To navigate that difficult environment, DOE is urging candidates with program and portfolio management, business administration and finance and accounting backgrounds to apply for the Clean Energy Corps, among other things.

Meanwhile, House Republicans, whose razor-thin control of the lower chamber threatens debt limit and appropriations legislation, are targeting domestic spending cuts that could affect new funding and hiring for DOE. House committee chairs, such as Science, Space and Technology Committee Chair Frank Lucas (R-Okla.), are already pursuing oversight investigations. On Wednesday, Lucas renewed his request for more information from DOE on its $200 million grant to Microvast Holdings Inc., a battery producer with ties to China.

“The Secretary is directed to give priority to entities that will not export recovered critical materials to, or use battery material supplied or originating from, a foreign entity of concern, including China,” Lucas said in a letter to Granholm.
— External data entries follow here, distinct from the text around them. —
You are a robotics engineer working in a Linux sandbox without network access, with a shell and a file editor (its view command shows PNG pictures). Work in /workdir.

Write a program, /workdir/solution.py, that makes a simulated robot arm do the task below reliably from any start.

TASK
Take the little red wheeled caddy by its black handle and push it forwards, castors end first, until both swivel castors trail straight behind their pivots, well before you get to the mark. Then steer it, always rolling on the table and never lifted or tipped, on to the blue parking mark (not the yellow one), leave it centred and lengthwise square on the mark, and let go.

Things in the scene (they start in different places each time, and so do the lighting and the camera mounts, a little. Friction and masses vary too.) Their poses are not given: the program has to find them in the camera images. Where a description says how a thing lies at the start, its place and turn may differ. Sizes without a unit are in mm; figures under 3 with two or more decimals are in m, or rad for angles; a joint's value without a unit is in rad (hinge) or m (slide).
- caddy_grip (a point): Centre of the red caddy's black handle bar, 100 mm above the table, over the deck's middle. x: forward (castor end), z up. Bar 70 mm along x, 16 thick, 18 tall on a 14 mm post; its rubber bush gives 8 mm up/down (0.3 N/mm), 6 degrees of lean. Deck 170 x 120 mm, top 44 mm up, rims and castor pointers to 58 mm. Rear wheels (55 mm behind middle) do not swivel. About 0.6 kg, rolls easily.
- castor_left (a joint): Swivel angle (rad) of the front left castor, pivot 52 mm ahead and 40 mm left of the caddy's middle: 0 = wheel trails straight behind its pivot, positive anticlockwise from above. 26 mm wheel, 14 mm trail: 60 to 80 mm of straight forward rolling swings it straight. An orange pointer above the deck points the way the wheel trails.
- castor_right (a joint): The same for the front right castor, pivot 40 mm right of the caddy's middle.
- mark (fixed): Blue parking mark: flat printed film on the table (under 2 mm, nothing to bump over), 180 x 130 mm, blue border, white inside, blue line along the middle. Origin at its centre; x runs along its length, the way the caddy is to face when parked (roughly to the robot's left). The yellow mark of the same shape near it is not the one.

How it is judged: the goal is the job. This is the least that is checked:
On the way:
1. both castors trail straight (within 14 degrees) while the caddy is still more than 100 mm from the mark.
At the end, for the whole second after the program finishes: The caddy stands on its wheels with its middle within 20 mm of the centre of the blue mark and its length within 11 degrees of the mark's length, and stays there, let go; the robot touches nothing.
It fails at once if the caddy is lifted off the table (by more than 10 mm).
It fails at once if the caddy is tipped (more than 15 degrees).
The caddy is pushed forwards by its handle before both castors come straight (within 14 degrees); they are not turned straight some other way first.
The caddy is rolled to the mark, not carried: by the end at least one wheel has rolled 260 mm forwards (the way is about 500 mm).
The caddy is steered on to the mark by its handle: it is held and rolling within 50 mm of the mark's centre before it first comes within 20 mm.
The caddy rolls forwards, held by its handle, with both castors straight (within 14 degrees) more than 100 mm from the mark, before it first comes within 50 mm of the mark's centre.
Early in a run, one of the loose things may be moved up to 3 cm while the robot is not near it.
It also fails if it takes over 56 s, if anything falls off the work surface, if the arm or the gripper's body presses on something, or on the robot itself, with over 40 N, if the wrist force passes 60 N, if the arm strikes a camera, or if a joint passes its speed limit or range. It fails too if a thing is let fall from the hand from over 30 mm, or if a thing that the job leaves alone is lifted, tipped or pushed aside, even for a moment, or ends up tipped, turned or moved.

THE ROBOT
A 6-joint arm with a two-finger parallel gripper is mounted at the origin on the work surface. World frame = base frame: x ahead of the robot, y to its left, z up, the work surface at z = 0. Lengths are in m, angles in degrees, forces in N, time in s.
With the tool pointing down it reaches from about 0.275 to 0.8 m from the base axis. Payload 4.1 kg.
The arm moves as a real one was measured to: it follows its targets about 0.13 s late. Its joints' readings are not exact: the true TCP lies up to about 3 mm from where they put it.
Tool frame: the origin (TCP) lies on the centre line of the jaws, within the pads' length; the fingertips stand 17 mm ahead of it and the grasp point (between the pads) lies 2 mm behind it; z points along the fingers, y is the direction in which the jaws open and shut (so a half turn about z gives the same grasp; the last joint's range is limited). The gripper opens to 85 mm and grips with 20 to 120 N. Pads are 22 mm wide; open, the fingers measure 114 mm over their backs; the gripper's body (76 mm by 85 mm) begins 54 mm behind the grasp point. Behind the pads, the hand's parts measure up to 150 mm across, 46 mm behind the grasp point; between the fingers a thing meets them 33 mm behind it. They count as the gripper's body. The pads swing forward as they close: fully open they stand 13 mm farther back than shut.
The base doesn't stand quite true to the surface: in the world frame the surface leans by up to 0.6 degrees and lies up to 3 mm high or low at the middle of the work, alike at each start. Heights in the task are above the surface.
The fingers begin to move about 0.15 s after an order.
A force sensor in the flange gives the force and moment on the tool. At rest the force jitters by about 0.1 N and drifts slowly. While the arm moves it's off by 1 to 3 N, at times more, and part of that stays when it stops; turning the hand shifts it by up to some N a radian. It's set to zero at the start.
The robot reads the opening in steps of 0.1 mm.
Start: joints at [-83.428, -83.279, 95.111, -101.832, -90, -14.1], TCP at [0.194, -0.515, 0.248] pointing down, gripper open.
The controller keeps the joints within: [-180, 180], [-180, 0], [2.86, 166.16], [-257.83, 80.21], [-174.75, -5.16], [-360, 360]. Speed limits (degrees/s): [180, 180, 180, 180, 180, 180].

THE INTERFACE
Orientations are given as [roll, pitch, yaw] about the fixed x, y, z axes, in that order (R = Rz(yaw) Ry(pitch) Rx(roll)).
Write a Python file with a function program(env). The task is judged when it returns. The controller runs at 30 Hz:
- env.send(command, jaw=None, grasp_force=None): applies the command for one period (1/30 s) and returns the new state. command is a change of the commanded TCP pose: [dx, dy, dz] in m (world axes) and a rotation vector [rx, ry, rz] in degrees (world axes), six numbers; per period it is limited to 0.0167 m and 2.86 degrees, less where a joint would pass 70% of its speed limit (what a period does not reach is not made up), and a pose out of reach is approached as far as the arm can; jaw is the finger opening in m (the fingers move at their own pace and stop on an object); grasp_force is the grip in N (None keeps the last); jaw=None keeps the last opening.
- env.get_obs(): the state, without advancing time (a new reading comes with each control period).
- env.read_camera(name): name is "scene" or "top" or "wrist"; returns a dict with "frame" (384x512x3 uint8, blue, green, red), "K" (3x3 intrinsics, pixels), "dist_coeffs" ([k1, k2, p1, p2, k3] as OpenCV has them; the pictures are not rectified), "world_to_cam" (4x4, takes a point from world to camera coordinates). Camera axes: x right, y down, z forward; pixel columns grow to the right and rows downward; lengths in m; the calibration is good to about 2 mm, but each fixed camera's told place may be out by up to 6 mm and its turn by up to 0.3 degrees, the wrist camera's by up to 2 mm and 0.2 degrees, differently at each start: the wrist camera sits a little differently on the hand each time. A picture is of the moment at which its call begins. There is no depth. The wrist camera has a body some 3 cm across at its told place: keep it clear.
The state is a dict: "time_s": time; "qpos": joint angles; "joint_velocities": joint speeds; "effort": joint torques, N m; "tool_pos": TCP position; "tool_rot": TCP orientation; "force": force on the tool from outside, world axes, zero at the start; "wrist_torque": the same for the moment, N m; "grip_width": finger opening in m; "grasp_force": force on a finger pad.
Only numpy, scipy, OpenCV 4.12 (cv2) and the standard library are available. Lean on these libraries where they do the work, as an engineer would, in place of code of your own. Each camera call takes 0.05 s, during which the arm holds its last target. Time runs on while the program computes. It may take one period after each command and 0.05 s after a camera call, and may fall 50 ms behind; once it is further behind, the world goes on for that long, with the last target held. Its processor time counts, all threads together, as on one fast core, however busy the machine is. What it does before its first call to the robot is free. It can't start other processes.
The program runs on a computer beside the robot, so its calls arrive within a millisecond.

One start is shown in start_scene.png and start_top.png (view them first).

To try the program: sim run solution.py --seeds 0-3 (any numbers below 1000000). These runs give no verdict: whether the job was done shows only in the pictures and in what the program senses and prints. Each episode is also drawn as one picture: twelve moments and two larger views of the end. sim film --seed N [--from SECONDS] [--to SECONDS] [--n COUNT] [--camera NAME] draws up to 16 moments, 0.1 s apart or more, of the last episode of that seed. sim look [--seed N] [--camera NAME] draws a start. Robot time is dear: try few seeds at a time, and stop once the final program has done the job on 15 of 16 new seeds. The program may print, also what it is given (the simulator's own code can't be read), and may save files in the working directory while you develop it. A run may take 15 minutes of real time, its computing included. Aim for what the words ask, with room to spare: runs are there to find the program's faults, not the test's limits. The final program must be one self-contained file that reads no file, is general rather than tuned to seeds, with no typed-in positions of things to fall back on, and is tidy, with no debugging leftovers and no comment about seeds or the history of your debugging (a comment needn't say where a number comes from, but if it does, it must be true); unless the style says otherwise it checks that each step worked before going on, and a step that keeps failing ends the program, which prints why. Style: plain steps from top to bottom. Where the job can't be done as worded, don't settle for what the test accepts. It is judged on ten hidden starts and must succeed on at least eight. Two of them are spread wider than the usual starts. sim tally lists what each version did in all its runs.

A spokesperson for Lucas, Heather Vaughan, stressed that Republicans are not aiming to obstruct implementation of the infrastructure law.

“It’s not to say that these companies shouldn’t get grants; it’s not to say that we shouldn’t be implementing this program,” said Vaughan. “The whole point of this is to build up domestic industry for battery manufacturing. And given that, what kind of guardrails does DOE have in place? What kind of criteria are they putting in place to make sure essentially to know this money will only be used to build up U.S. industry?”

“The reason we’re doing the oversight request is Microvast sort of tripped a few wires,” she said, referencing a Securities and Exchange Commission investigation into the company.

Microvast Holdings Inc. did not respond to request for comment. Earlier this month, Microvast CEO Shane Smith told E&E News that his company is planning to spend $600 million in the U.S. to expand its domestic battery production (E&E Daily, Jan. 13).

Supporters of DOE’s loan program often say that it has helped start businesses like Tesla Inc. and has returned profits to U.S. taxpayers. But Republicans will also surely be on the hunt for next Solyndra, a solar panel company that in 2011 defaulted on a $535 million loan from the DOE.

Energy experts say the department is sure to misstep with at least a portion of the tens of billions of dollars it’s preparing to send out the door.

“The challenge for the federal government, compared to an investment bank or private equity firm is: can DOE really use a portfolio approach?” said Christine Tezak, a managing director at energy analysis firm ClearView Energy Partners LLC. “Any sort of failure could land like a ton of bricks just as Solyndra did. You don’t have the opportunity, like a private investor would, to have some winners and some losers and to hope that in the end, the performance overall is good.”